- Directed by: Mabel Normand
- Produced by: Mack Sennett, Keystone Film Company
- Starring: Roscoe Arbuckle Mabel Normand
- Release date: March 19, 1915;
- Running time: 12 minutes
- Country: United States
- Languages: Silent English intertitles

= Wished on Mabel =

1915 film

Wished on Mabel is a 1915 American short silent comedy film. It was filmed at Golden Gate Park in San Francisco, California, and directed by Mabel Normand. The short also co-stars Normand and Roscoe "Fatty" Arbuckle.

==Plot==
This "farce comedy" begins with an older, well-dressed woman sitting down on a park bench with her daughter Mabel. With a magazine in hand, "Mama" proceeds to read to the obviously bored young woman, whose spirits are lifted when nearby she sees her boyfriend "Fatty". Mabel motions to him to come sit with them. After sneaking a few quick kisses with Mabel, Fatty takes her away so they can spend time together, leaving Mama alone on the bench.

Elsewhere, a strolling "Keystone Cop" encounters a man sleeping on another park bench. The policeman uses his nightstick and foot to chase away the loiterer, who promptly spies Mama sitting by herself. Clearly an experienced thief, he sidles up to her and uses a small pair of scissors to steal a ladies' pocket-style watch suspended from her neck by a long ribbon. The thief hastily departs with the watch. Once Mama notices her timepiece is missing, she yells for help, which rouses the policeman, who is dozing on the same bench from which he had chased the thief. The officer runs to the distraught woman, feigns interest in her plight, but returns to the bench to resume his nap.

Fatty and Mabel meanwhile are playing hide-and-seek along the park's lakeside and battling a bee that has landed on Mabel's nose. Not far away, the thief admires the pilfered watch and then puts it in his trousers' pocket, which apparently has a hole, for the watch exits the cuff of his trousers and drops to the ground. The crook ambles away, unaware of the loss of his ill-gotten gain. Fatty soon finds the watch while Mabel is close by playfully splashing lake water. When she returns, he presents the watch as a gift he had bought for her. Elated, Mabel does not recognize the watch even though Fatty pins it to the lapel of her dress using a small piece of Mama's ribbon still attached to the timepiece's top metal loop or "bow".

While Fatty leaves to buy sweets at a concession stand, the passing thief notices Mabel wearing "his" watch after realizing he had lost it.

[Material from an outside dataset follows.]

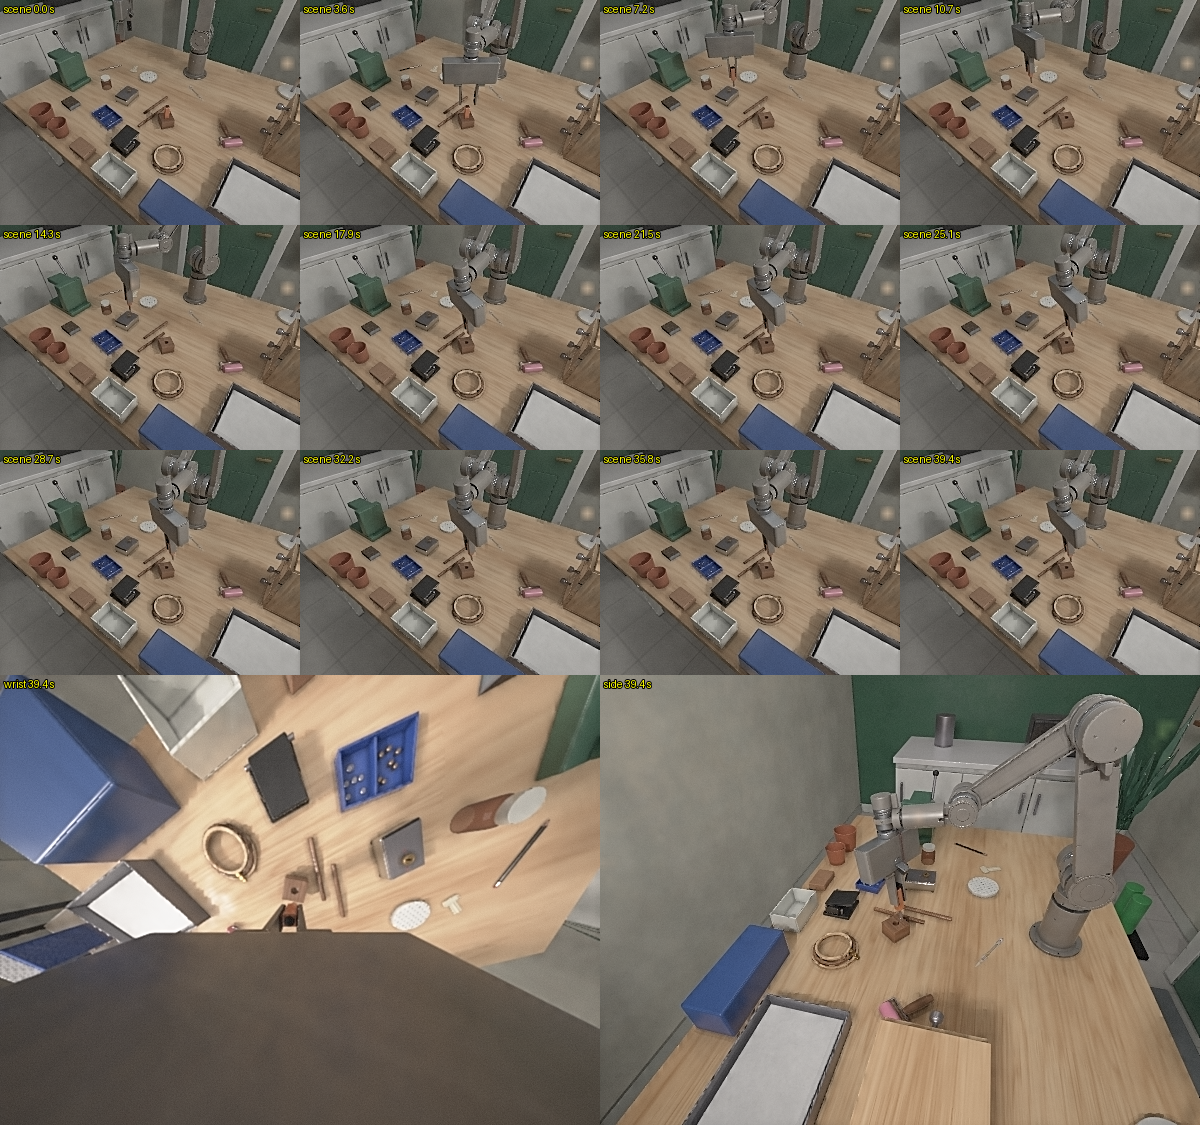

A struggle for the watch ensues. Fatty hears the ruckus and rushes to Mabel's aid as Mama also arrives and sees her stolen property. Fatty and the thief frantically pass the watch back and forth to one another, each man disavowing any connection to it. Mama then reclaims the watch, recognizes the thief, and calls again for help. The snoozing officer, who was awakened by his angry police chief, finally appears. The crook flees, but the cop finds him hiding between two large rocks. He cracks him on the head with his nightstick and carries the unconscious thief off to jail. The film ends with Fatty putting his arms around Mama and Mabel and all three happily walking away together.

==Cast==
- Mabel Normand as Mabel
- Roscoe "Fatty" Arbuckle as Fatty
- Alice Davenport as Mabel's mother
- Joe Bordeaux as Thief
- Edgar Kennedy as Cop
- Glen Cavender as Pedestrian in park
- Ted Edwards as Man on bench
- Billy Gilbert as Police chief

==Production and cast notes==
- Directed by Mabel Normand, Wished on Mabel is one of no less than a staggering 188 shorts in which Normand performed from the beginning of 1911 through 1915. This breakneck pace in production amounted to her working in shorts that were generally organized, quickly rehearsed, filmed, and edited on an average of one every 10 days for five straight years.
- Wished on Mabel is among three one-reel shorts that Mabel Normand and Roscoe Arbuckle made with other Keystone cast and crew while on location in San Francisco and the Bay Area between March 25 and April 18, 1915. In addition to filming Wished on Mabel, Keystone personnel shot footage for Mabel and Fatty Viewing the World's Fair at San Francisco and for Mabel's Wilful Way, the latter being filmed in Oakland, across the bay from San Francisco.
- Several early features of Golden Gate Park can be seen in Wished on Mabel. One prominent structure in the film is Stone Bridge (or Rustic Bridge), which connects the park's south-side mainland to Strawberry Hill, an island in Stow Lake. The original bridge, completed in 1893, was partially reconstructed after it was damaged by a massive earthquake that struck San Francisco in 1906, just nine years prior to the filming of Wished on Mabel.